Banyak rekan yang memberikan
ucapan selamat ketika pengumuman mutasi itu menempatkan saya di kota
Purwakarta. Walau ada pula yang nyindir.. “Kok
cepet-cepet ngerem sih pak.. padahal kalau agak sabar satu jam lagi nyampe tuh
ke Bandung.” Adapula rekan saat di kantor lama delapan tahun lalu yang saat ini sudah menjabat sebagai
kepala kantor pajak salah satu kota di Sumatera memberikan ucapan dengan
selipan bahasa daerahnya: “Selamat ya
sanak, sekarang ke kantor cukup sepuluh menit ya?.” Entah “muji” atau
“ngejek” gak jelas apa maksudnya ucapan teman yang satu ini, tapi emang
begitulah gayanya dia. Dia sudah tahu kalau home base saya di Bandung, dan
pastinya dia juga tahu betul kalau jarak Bandung – Purwakarta itu sekitar 60
km, waktu tempuh via jalan tol pun setidaknya butuh 40 menit. Tetapi kok
bisa-bisanya bilang “cukup sepuluh menit”.

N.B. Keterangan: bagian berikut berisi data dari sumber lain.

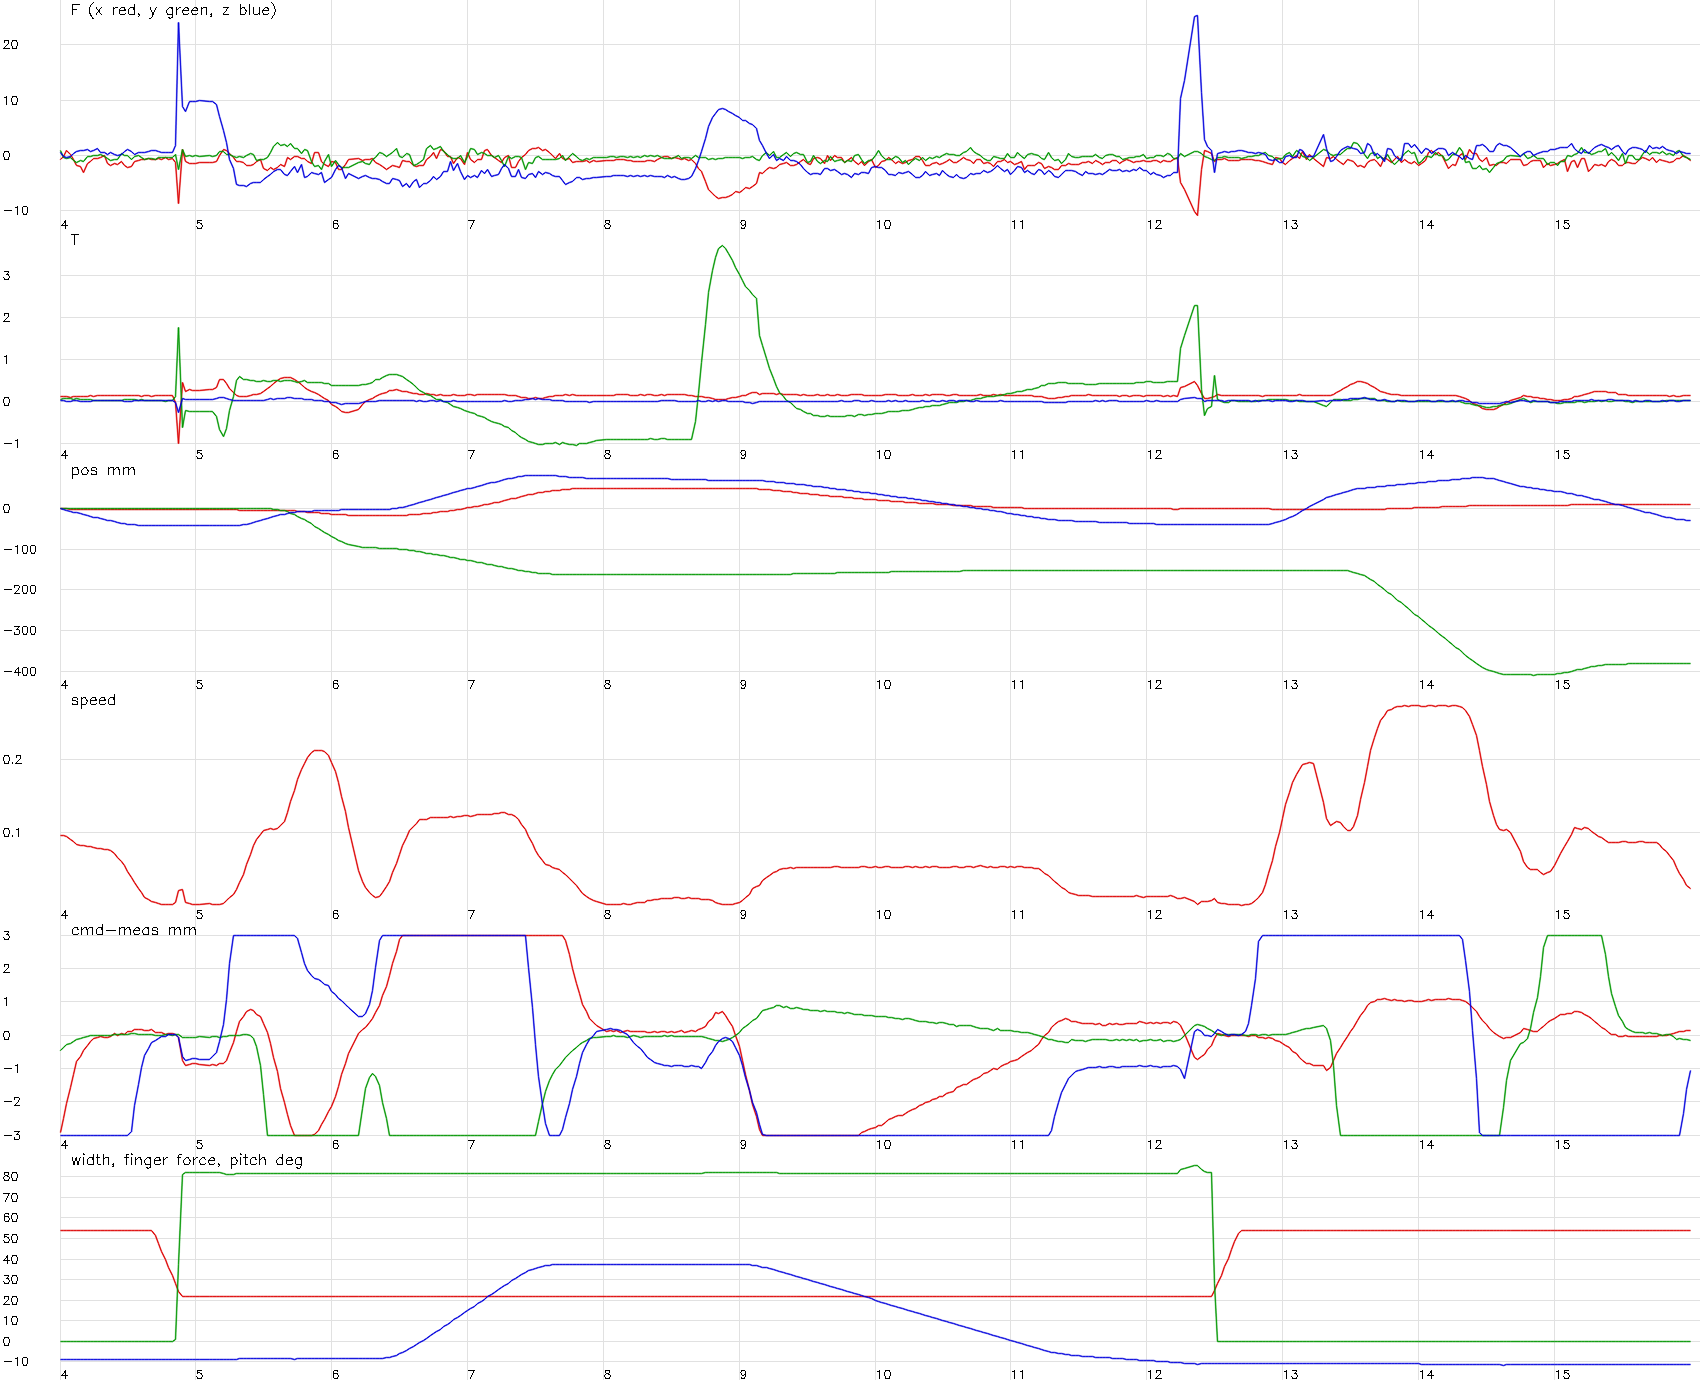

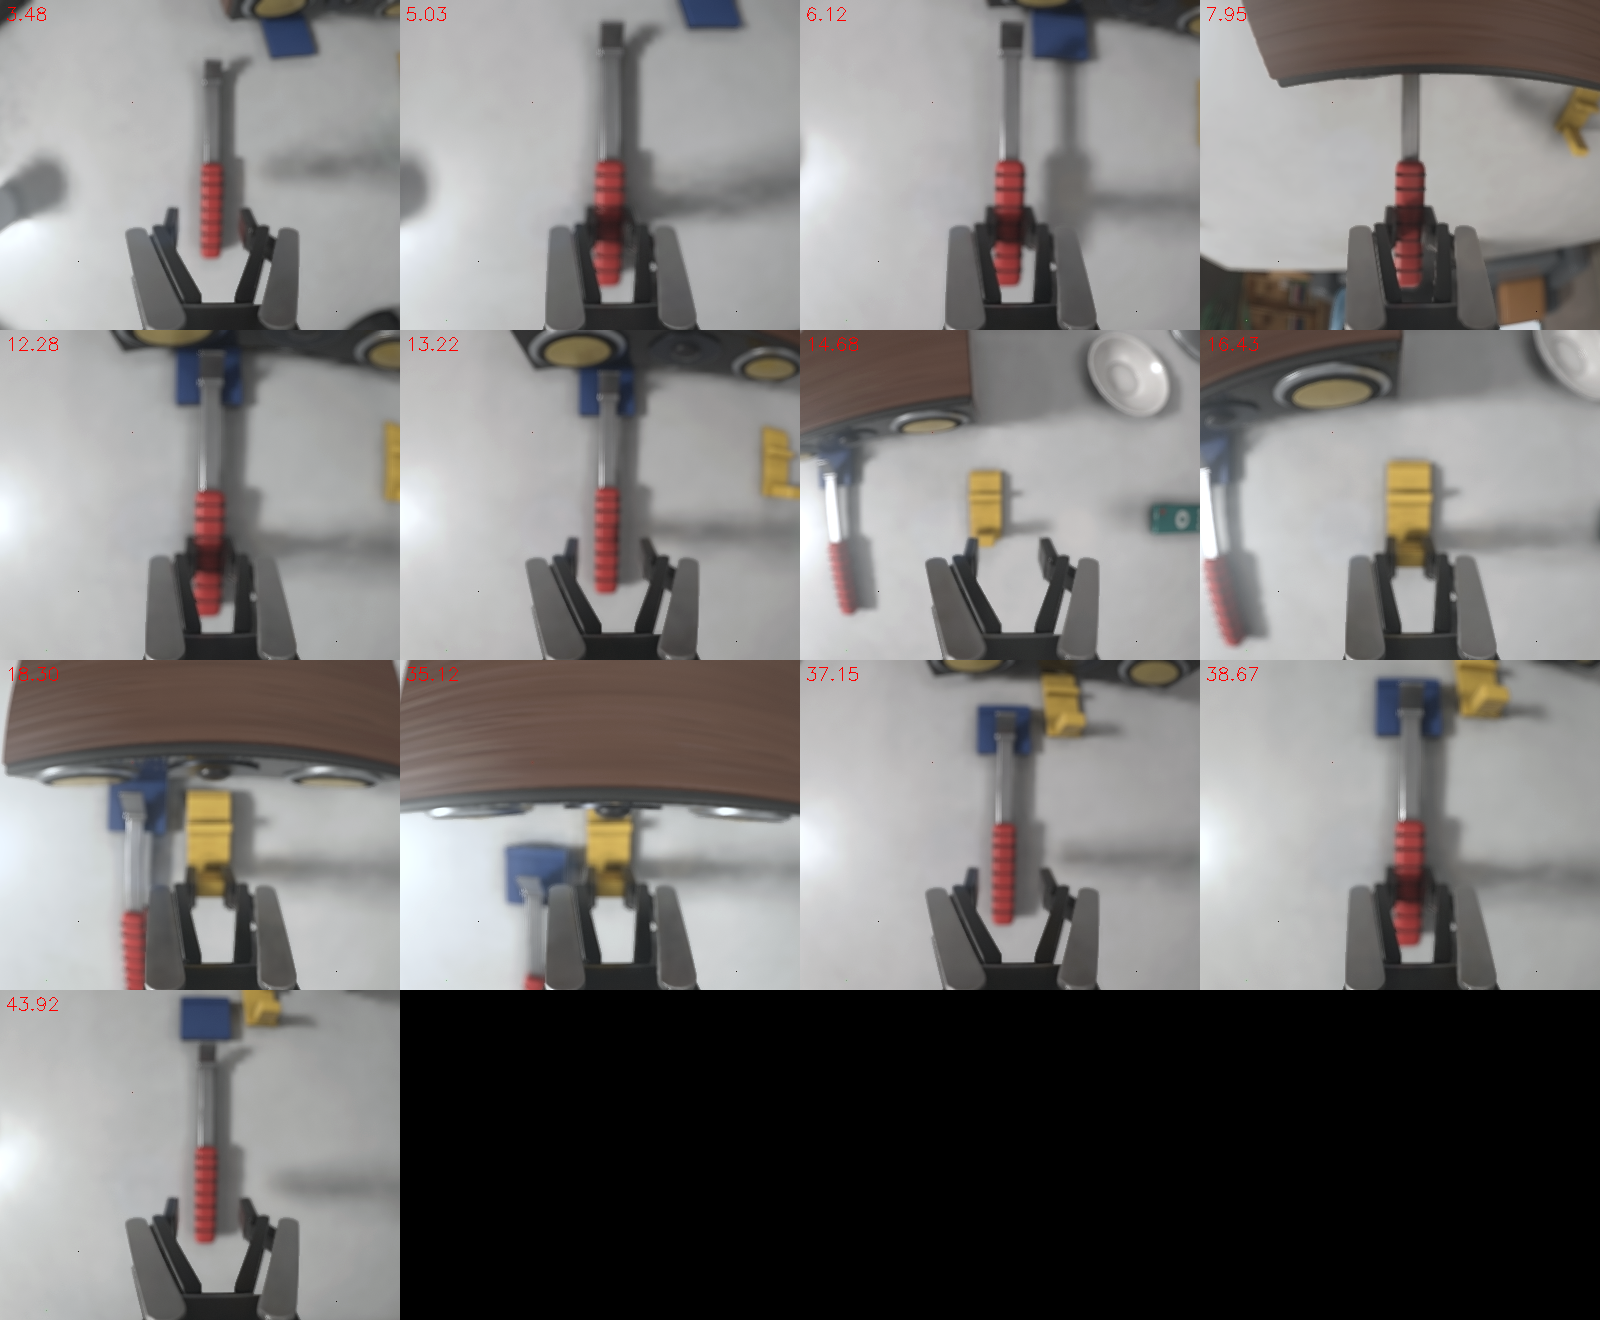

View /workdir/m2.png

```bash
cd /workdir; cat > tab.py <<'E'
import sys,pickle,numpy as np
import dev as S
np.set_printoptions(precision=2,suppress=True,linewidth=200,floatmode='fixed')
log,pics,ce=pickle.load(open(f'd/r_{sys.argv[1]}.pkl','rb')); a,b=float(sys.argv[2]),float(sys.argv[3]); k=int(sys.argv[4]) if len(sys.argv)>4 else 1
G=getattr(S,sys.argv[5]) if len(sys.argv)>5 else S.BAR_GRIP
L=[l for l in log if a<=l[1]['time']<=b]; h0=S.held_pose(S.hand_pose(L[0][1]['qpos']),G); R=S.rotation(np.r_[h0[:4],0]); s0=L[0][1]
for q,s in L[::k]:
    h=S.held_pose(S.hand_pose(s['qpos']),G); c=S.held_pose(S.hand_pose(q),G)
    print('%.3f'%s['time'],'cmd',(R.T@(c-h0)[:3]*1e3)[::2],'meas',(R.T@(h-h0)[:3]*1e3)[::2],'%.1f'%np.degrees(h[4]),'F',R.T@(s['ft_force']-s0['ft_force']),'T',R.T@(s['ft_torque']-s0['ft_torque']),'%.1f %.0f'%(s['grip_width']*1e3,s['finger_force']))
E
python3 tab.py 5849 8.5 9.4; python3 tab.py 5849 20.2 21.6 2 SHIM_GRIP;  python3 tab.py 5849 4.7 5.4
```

He he he.. ya itulah yang saya maksud gak jelas apakah ini “pujian” atau
“ejekan”. Tapi ya sudah lah.. sabar aja saya mah.
Memang sih kalau ditanya pilih
mana di Bandung atau di Purwakarta, saya tentu akan memilih di Bandung.
Walaupun Purwakarta pernah menjadi kota yang diharapkan, tapi perjalanan waktu
dan keadaan yang menjadikan Bandung lebih utama untuk dipilih.
Namun dalam hidup, siapapun
pastilah akan pernah bahkan mungkin sering mendapatkan kenyataan yang berbeda
dengan harapan yang didambakan. Ada pasangan muda yang berharap anak pertamanya
lelaki, tetapi kenyataan justru memberinya anak wanita. Ribuan peserta audisi
kontes tertentu, tetapi kenyataan hanya beberapa peserta saja yang diloloskan
oleh juri.
Itulah fakta, namun jarak
Purwakarta dan Bandung yang tidak dekat dan dipisahkan oleh banyak bukit maupun
lembah itu telah disambung oleh banyak
jembatan. Pada jalur tol Cipularang misalnya antara dua kota itu disambung oleh
jembatan Ciujung yang panjangnya 550 meter, Cisomang 252 meter, Cikubang 500
meter, Cipada 720 meter, dan Cimeta 400 meter. Akhirnya dengan banyaknya
jembatan penyambung itu menjadikan banyak orang berlalu lalang mendapatkan
manfaat, laju ekonomi terus melaju.
Jadi ketika harapan berbeda
dengan kenyataan dibutuhkan jembatan penghubung agar perbedaan itu tidak
menjadikan hidupnya mandek, buntu, apalagi gak bisa gerak. Jembatan penghubung
itu adalah syukur. Bahkan Allah menjanjikan kepada hambanya yang bersyukur atas
nikmat-Nya maka Allah akan menambahkan nikmat-Nya lagi. Sesungguhnya apa yang
terjadi pada kehidupan seorang anak manusia tidak terkecuali semua telah
tercatat pada ilmunya Allah. Semakin jauh jarak antara harapan dan kenyataan,
harus semakin banyak jembatan syukur yang menghubungkannya agar nikmat Allah
tetap bertambah.
Ya Allah bimbinglah, tunjukilah,
dan jangan cabut hidayah-Mu. Tetapkanlah agar diri ini menjadi hamba yang selalu
berdo’a, meminta pertolongan, dan beribadah kepada-Mu. Sungguh begitu besar
nikmat yang telah Engkau berikan kepada kami. Masukan kami kedalam kelompok
hamba yang senantiasa bersyukur kepada-Mu. Jangan masukan kedalam orang yang
mendustkan nikmat-Mu.
“Maka
nikmat Tuhanmu yan manakah yang kamu dustakan?"